Christmas Day – Year B
December 25, 2020 – 10:30 AM
Saint Cecilia Catholic Community
Rev. David Justin Lynch
Isaiah 52:7-10 | Psalm
+In the name of the Father, and of the Son, and of the Holy Spirit, Amen.
The Old Testament begins, “In the beginning when God created the heavens and the earth.” Today’s Gospel begins, “In the beginning was the Word, and the Word was with God, and the Word was God.” Beginnings mean something.
I began my existence on December twenty-sixth, nineteen fifty-one. Yes, tomorrow is, in fact, my birthday. I will be sixty-nine years of age. December twenty-sixth, nineteen fifty-one is a very important day, not only to me but to at least some other people as well. Every time I go to my doctor’s office or to the pharmacy, I am asked for my date of birth, often multiple times. I respond, “December twenty-sixth, nineteen-fifty-one.”
However, every time I respond to that question, I say to myself, “Time has flown too fast.” I remind myself that I have accumulated a substantial amount of history since that date. I have been a baseball umpire, insurance adjuster, private investigator, law clerk, lawyer, Deacon and Priest. And, oh yes, after singing as a treble choir boy for three years, for forty-eight years, I sang countertenor, and occasionally baritone, in many church choirs and choral groups. And last but not least, I have written a theology book, the first volume of a series of four, and I am an active composer of church music. And, I had a history of many women until I found Deacon Sharon, truly the woman of my dreams.

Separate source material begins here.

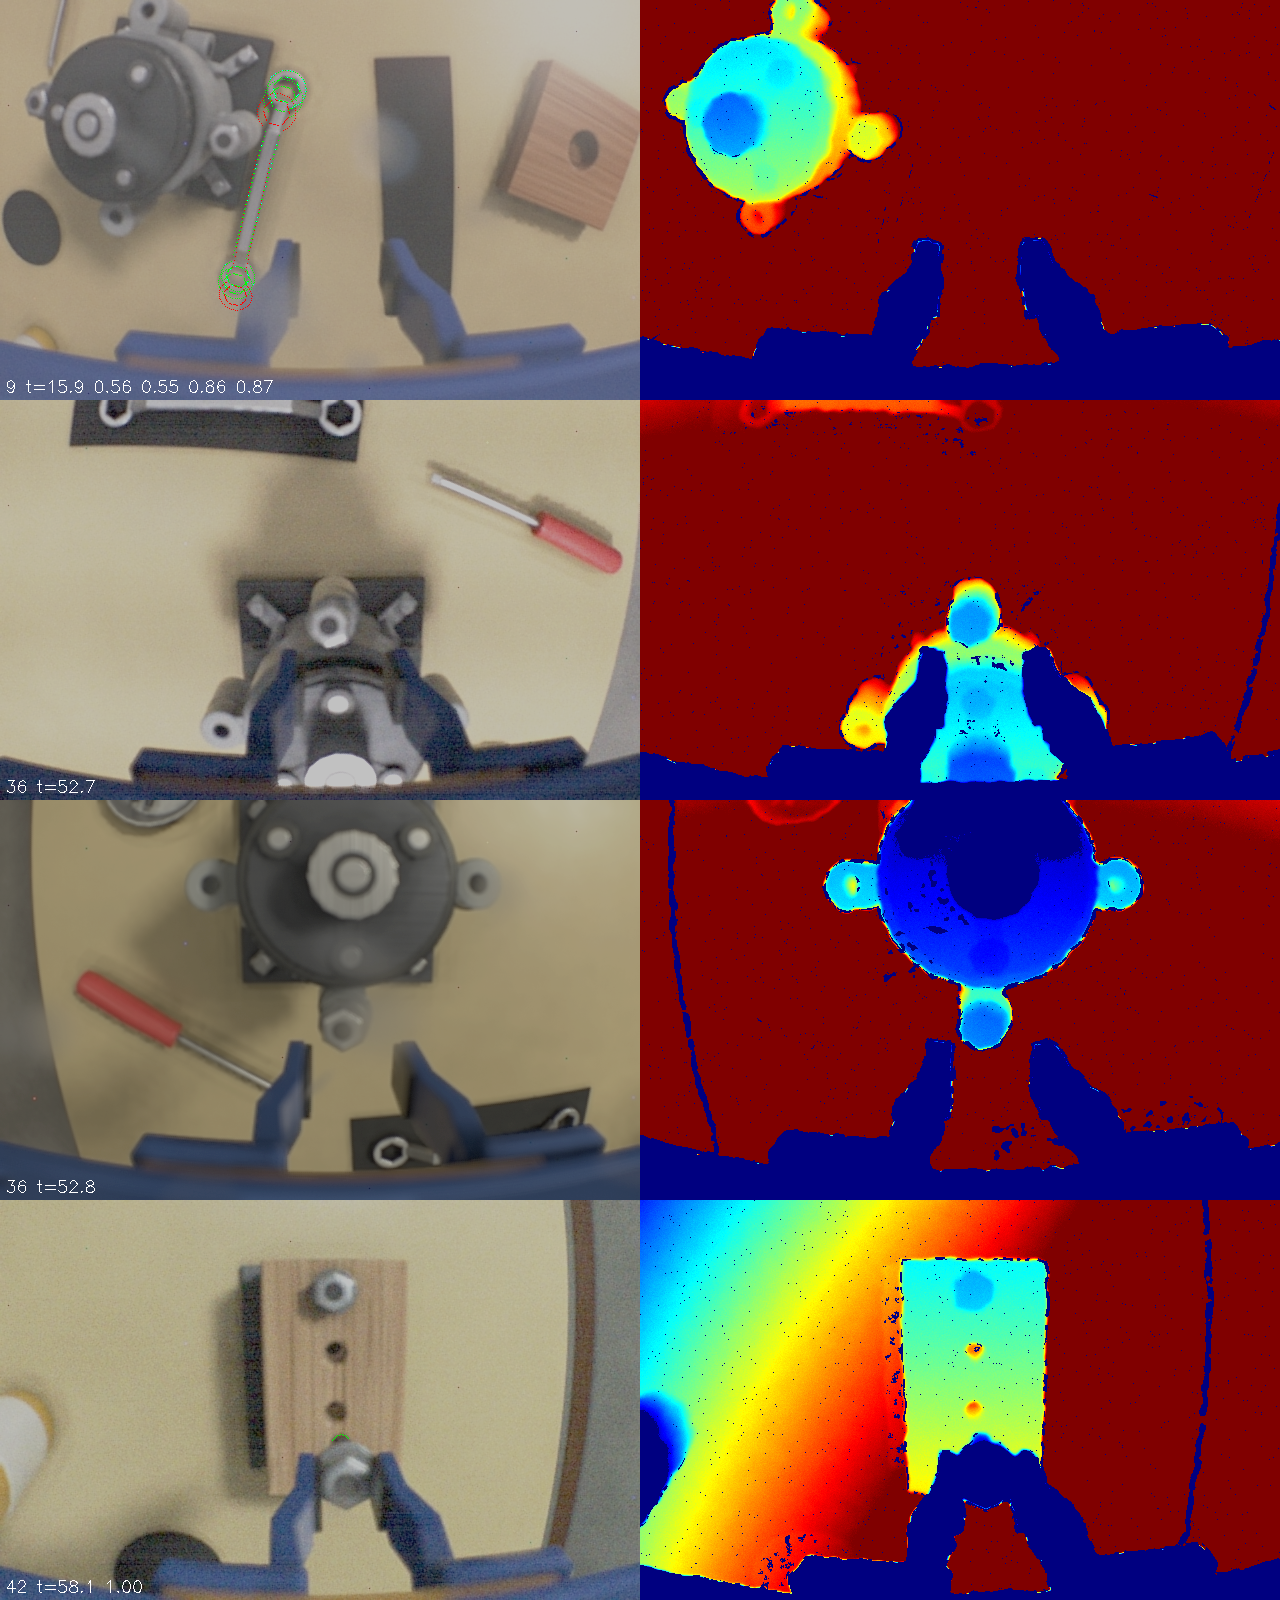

I’m not telling you all of this to boast about myself, but to demonstrate that I, like every person that has ever been born, have a life that is a unique history book. While some of you have done some of what I have done, none of you are exactly like me.
The history every living creature begins with birth. Every time any person or animal is born, a new history book of unique events is started. For each of us, the plot, character, setting and theme, though similar to those of others, will be specific to each life in being. God did not make us in a factory on an assembly line. We are all unique beings with a unique set of talents and experiences.
All of that applies to Jesus. He, like us, is a particular person with a particular history unique to him. But compared to us, the history of Jesus, however, is entirely different. Yes, Jesus is a unique being with a history like no one else. He was fully human, but because he was also fully divine, Jesus has always existed.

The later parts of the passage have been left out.